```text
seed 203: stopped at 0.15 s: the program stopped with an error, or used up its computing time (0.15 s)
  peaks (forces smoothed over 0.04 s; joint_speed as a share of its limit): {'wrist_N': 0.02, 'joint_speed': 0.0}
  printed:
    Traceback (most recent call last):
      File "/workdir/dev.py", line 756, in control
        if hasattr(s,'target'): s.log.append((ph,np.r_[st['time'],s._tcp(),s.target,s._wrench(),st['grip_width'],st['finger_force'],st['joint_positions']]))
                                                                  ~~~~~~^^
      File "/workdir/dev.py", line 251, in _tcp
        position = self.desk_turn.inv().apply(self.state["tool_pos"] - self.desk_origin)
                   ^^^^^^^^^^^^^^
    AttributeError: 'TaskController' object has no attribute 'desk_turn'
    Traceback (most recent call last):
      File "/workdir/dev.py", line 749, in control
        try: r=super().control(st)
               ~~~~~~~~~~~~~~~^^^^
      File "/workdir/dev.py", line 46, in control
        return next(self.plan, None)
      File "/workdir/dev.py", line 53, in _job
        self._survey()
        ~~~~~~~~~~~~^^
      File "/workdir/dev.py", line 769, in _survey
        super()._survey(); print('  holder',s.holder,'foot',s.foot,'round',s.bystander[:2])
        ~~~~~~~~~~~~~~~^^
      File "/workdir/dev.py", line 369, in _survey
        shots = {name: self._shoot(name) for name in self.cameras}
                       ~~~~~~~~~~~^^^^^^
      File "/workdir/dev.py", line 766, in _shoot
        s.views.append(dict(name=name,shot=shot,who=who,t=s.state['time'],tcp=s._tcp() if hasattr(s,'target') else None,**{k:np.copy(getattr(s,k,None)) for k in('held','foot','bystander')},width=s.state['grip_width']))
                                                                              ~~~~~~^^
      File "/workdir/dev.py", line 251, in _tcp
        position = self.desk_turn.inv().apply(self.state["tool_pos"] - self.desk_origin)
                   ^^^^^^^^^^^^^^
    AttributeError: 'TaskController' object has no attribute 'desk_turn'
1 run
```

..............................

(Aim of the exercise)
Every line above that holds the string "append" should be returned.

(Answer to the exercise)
        if hasattr(s,'target'): s.log.append((ph,np.r_[st['time'],s._tcp(),s.target,s._wrench(),st['grip_width'],st['finger_force'],st['joint_positions']]))
        s.views.append(dict(name=name,shot=shot,who=who,t=s.state['time'],tcp=s._tcp() if hasattr(s,'target') else None,**{k:np.copy(getattr(s,k,None)) for k in('held','foot','bystander')},width=s.state['grip_width']))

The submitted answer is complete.